Saturday 13 February 2016

Crimean Tatars face new Russian crackdown

Crimean Tatars face new Russian crackdown
Crimean Tatars face new Russian crackdown

Crimea has been swept by a fresh wave of home raids and arrests against Crimean Tatars

World Bulletin / News Desk
Crimean Tatars, a minority Muslim group opposed to Russian annexation, on Friday condemned a new wave of repressions after Russian security forces raided homes and charged four with terrorist offences.
"A new wave of repressions has started in Crimea against Crimean Tatars," the community's governing body, the Mejlis, said in a statement.
Crimean prosecutors said the Russian FSB security service had detained four on suspicion of organising and taking part in the "terrorist" Hizb ut-Tahrir party.
The lawyer representing the detained men, Emil Kurtbedinov, said on Friday that all four men had already been charged with organising or joining a terrorist group, for which they could face up to 20 years in jail.
Hizb ut-Tahrir (Party of Liberation) seeks has been banned in Russia since 2003.
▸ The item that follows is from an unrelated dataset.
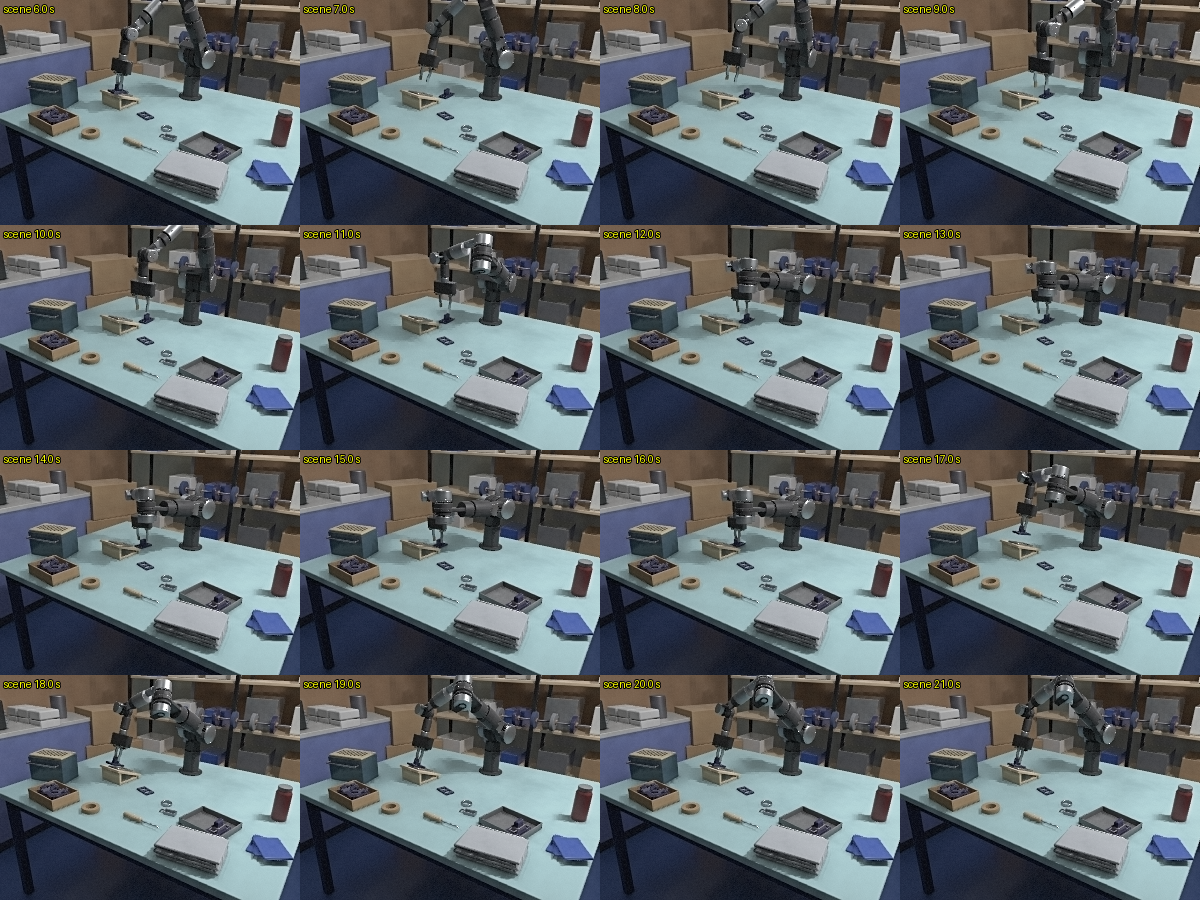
Since annexing Crimea in March 2014, Russia has cracked down on the Crimean Tatars, an indigenous ethnic group that makes up about 15 percent of its population, many of whom oppose Moscow's rule of the peninsula.
The FSB raided 12 homes, confiscating computers and other electronic devices, a Tatar community leader, Zair Smedlya, said.
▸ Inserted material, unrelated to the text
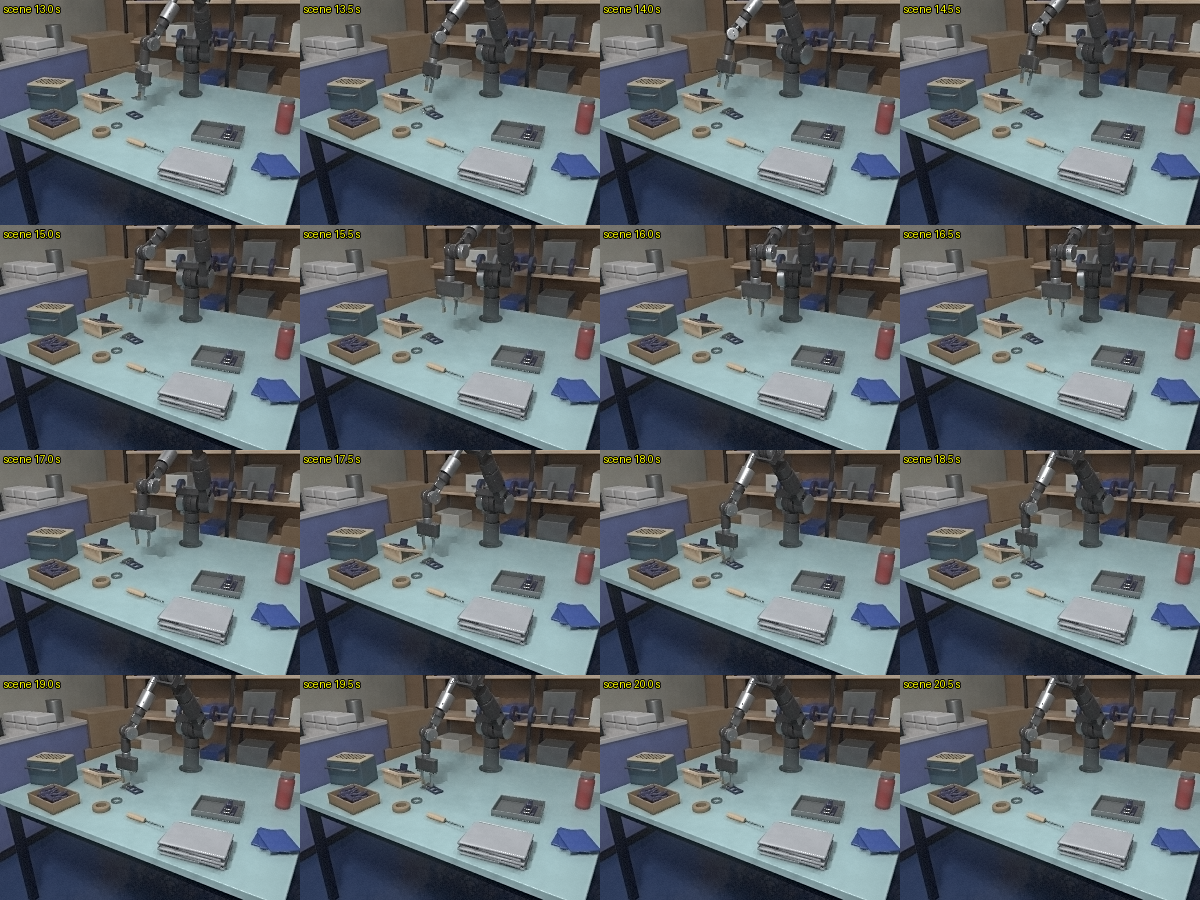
The sweep took place across the peninsula including around the Black Sea resort towns of Yalta and Alushta.
Security forces detained 12 people for questioning, eight of whom were later released, Smedlya said.
The search saw security forces break the windows of one house with sleeping children inside, the Mejlis said.
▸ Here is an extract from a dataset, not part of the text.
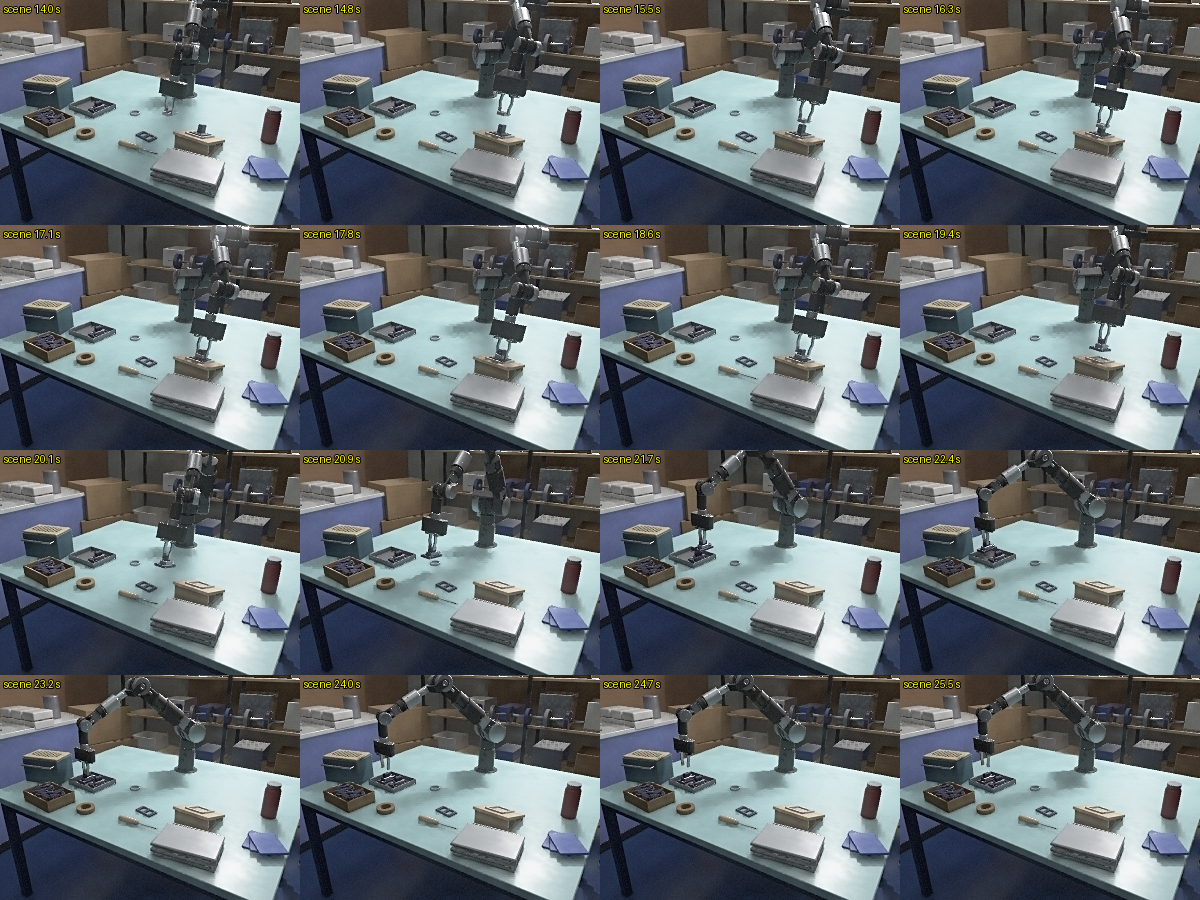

The Ukrainian foreign ministry on Friday condemned "political repression" against the Crimean Tatars, whom it referred to as Ukrainian citizens, and demanded their immediate release.
Crimea's chief prosecutor Natalya Poklonskaya told pro-Kremlin Kryminform news agency that those detained "are not Crimean Tatars, they are a terrorist organisation. We do not divide up people on the basis of their ethnic group." 
Those detained included Emir-Usein Kuku, a member of a rights group that searches for Crimean Tatars who have gone missing on the peninsula since its annexation, Smedlya said.
Also detained was an ethnic Russian who converted to Islam.